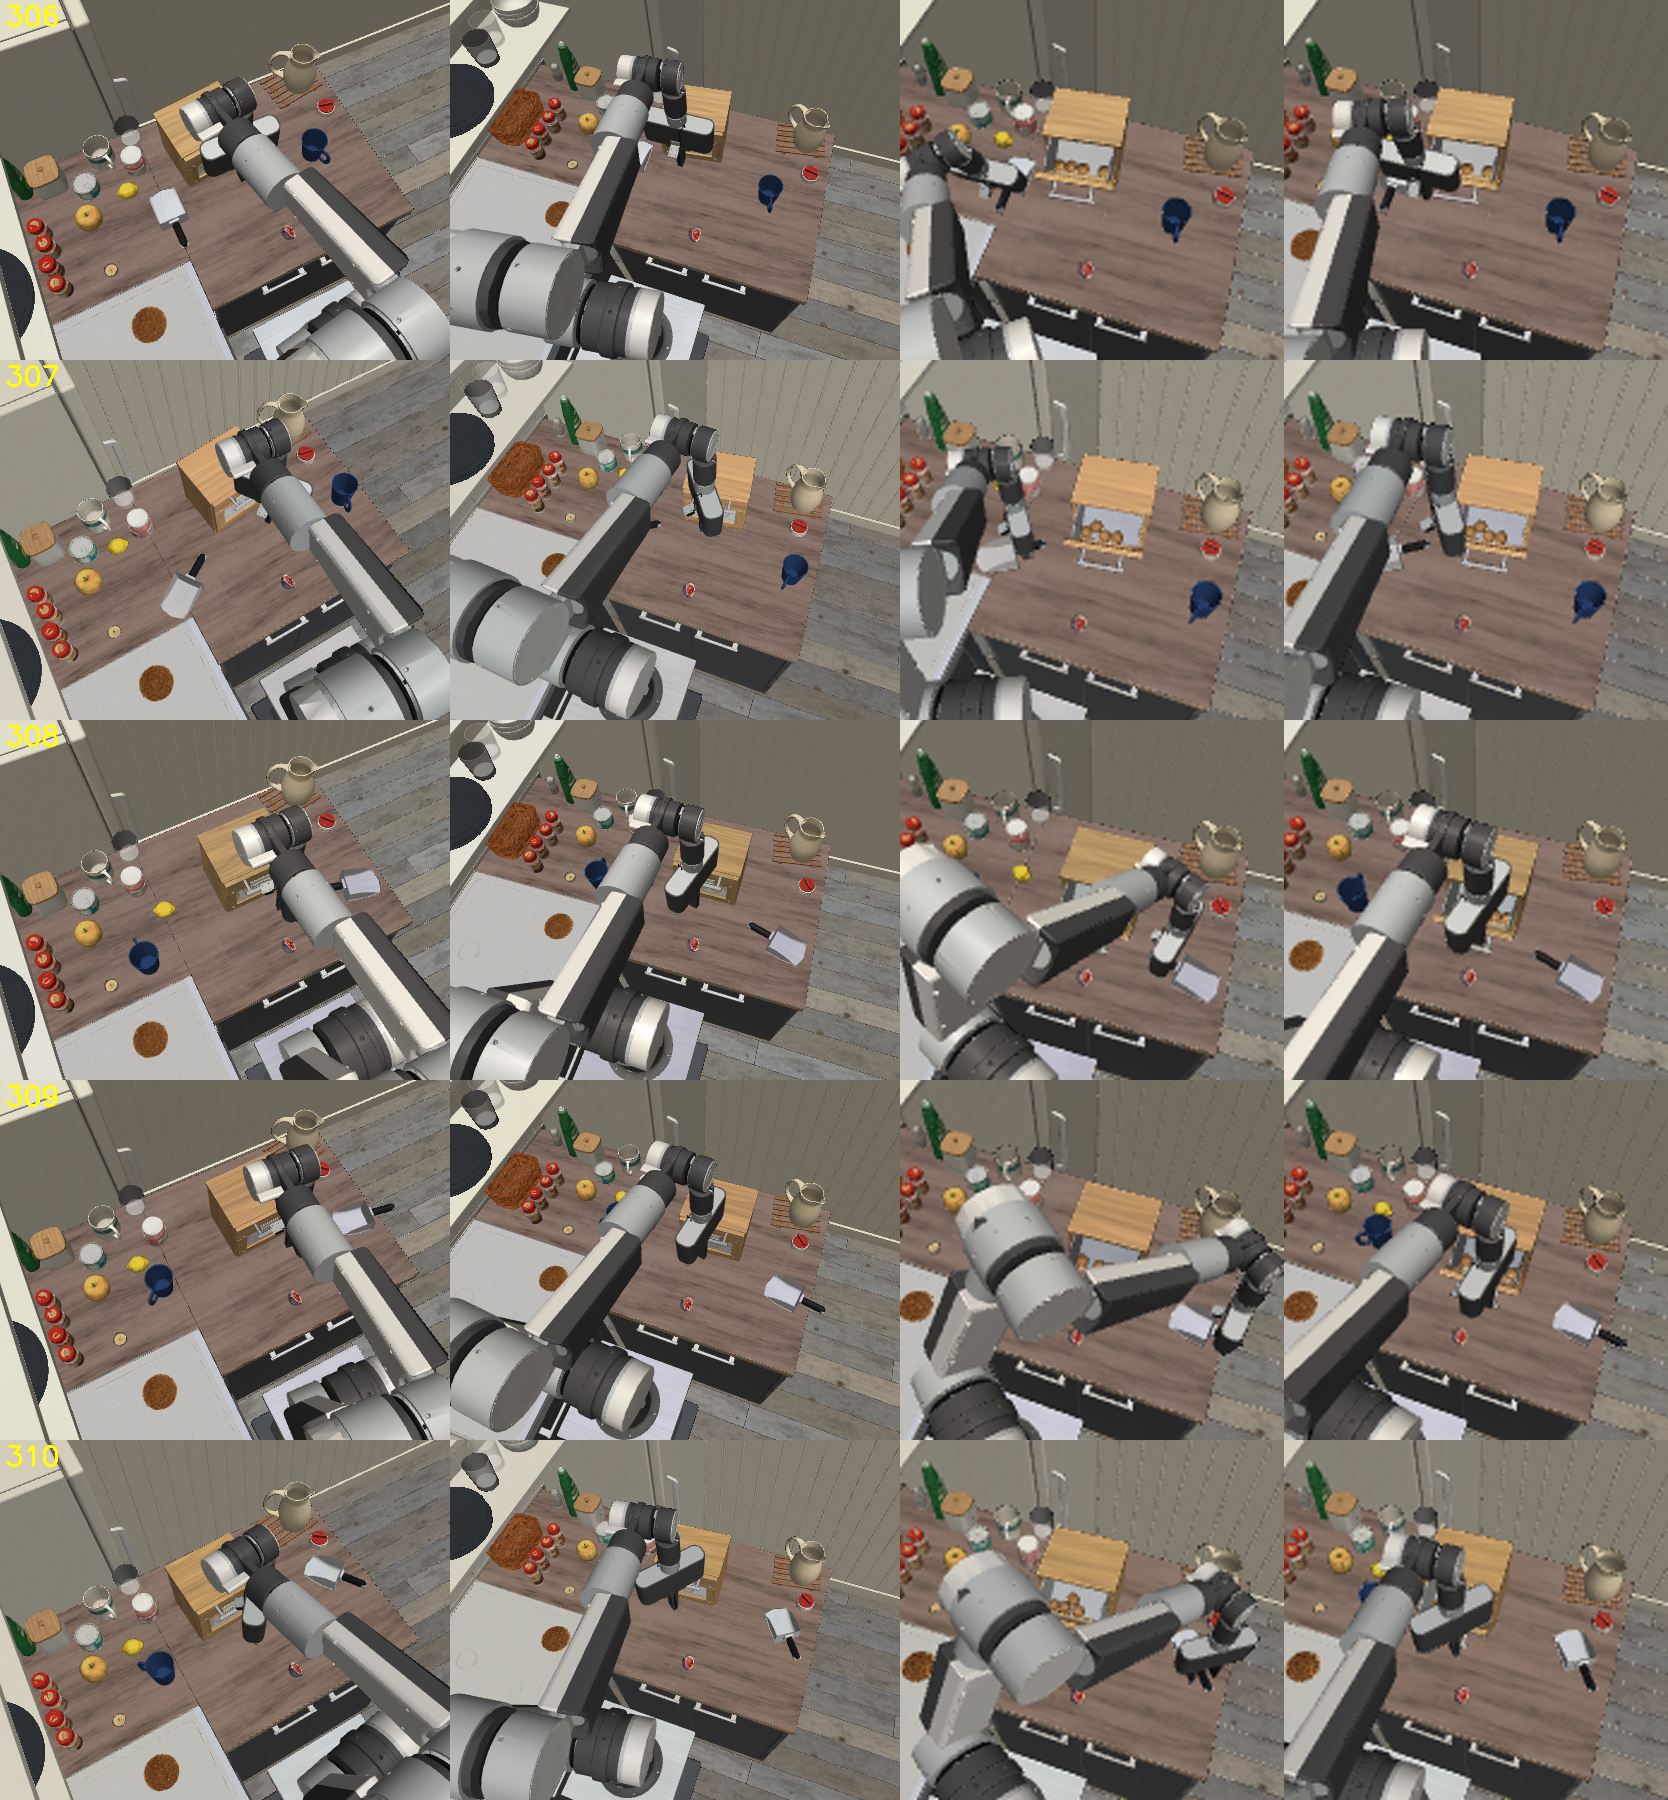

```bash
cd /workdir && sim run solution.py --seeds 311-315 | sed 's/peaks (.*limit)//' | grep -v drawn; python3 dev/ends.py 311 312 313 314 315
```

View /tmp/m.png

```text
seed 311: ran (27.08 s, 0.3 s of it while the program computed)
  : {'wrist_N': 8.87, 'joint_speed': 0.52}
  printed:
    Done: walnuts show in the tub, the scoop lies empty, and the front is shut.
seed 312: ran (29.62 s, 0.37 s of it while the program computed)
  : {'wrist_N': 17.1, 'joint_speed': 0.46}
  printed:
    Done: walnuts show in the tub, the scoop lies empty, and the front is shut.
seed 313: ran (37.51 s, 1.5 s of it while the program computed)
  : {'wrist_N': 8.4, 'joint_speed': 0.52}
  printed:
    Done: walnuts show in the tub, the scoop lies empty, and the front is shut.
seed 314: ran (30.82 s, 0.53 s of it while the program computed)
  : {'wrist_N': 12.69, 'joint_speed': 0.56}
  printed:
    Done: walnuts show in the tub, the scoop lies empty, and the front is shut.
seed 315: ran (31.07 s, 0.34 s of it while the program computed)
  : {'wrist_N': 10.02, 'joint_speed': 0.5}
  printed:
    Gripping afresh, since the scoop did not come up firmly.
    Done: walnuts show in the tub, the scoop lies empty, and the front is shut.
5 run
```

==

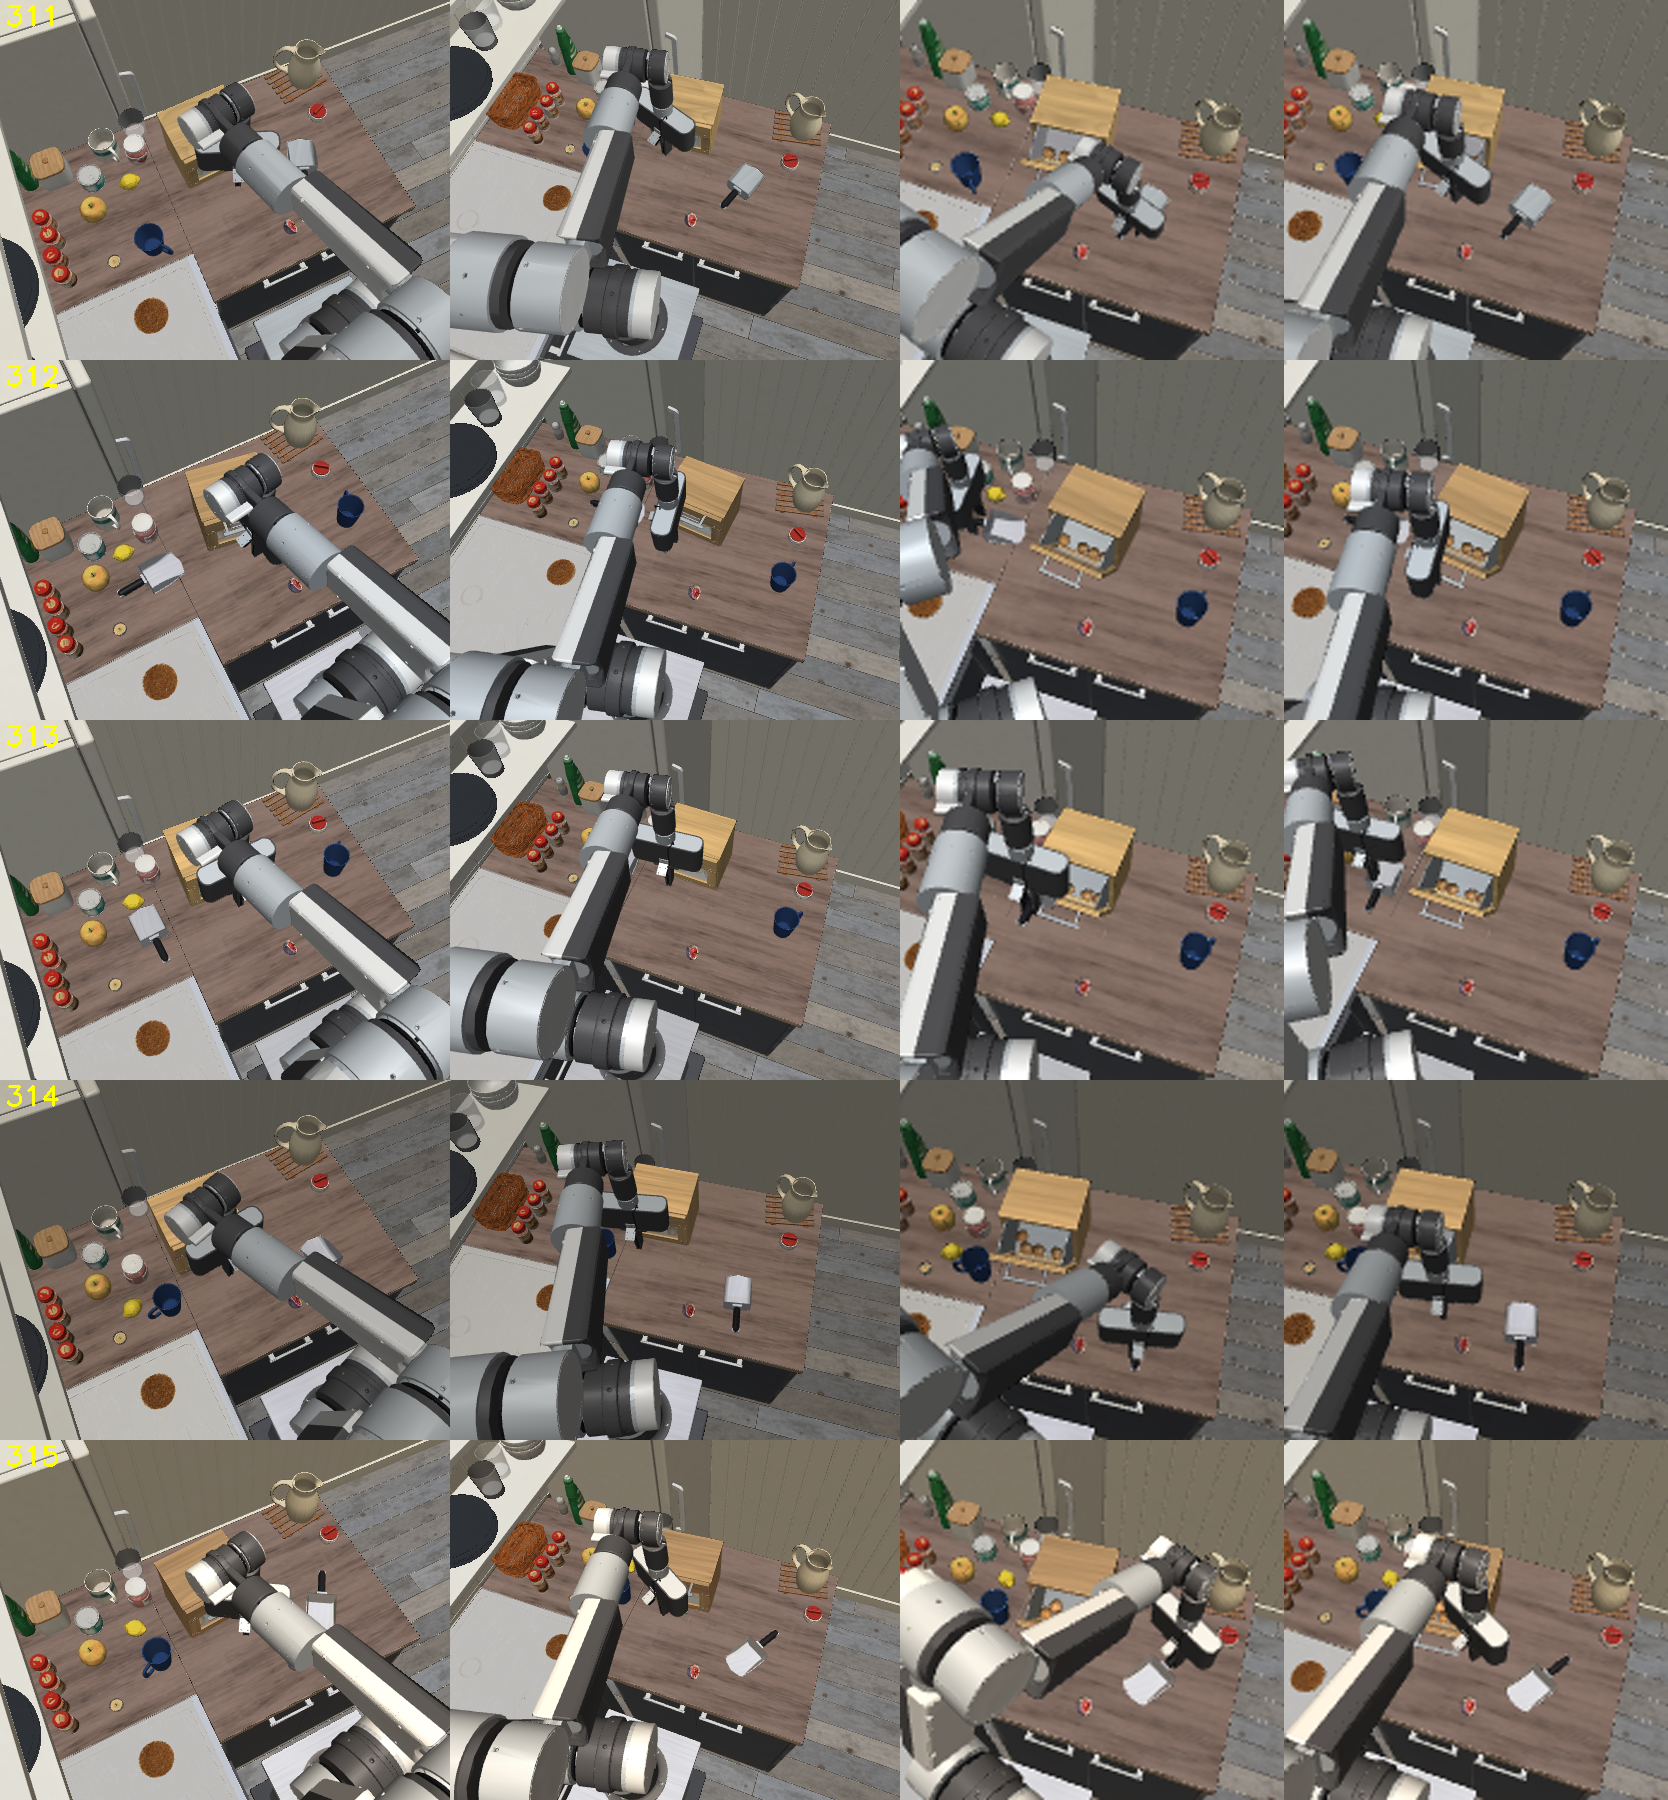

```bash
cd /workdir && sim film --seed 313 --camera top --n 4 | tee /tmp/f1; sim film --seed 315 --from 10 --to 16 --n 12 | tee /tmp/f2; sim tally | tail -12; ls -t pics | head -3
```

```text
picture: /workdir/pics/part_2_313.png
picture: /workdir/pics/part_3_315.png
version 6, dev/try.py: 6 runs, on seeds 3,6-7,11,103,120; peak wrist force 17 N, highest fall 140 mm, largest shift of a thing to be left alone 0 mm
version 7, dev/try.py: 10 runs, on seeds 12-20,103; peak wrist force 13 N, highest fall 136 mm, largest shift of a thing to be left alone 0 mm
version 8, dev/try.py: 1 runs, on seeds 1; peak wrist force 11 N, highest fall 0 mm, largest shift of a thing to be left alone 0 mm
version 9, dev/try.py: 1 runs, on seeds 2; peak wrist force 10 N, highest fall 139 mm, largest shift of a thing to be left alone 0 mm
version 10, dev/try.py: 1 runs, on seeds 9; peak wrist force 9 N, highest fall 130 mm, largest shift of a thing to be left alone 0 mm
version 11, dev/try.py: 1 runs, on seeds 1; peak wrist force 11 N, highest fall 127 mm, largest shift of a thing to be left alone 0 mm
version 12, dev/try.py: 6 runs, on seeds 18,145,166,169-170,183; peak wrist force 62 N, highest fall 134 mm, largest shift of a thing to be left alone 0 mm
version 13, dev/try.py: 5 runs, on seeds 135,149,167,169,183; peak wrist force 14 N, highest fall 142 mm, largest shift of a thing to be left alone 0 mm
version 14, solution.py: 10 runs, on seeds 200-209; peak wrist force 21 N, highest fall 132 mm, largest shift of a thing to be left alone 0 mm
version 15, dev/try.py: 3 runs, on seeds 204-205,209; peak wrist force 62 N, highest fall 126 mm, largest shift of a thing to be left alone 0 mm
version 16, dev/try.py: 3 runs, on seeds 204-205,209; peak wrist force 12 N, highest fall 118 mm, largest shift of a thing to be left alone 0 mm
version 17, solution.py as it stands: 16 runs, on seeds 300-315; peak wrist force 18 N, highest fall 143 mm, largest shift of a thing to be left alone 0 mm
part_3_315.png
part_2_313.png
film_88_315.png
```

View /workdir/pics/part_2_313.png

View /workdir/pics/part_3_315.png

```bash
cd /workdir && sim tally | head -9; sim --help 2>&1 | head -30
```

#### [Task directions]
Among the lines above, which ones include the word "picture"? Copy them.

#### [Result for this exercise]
picture: /workdir/pics/part_2_313.png
picture: /workdir/pics/part_3_315.png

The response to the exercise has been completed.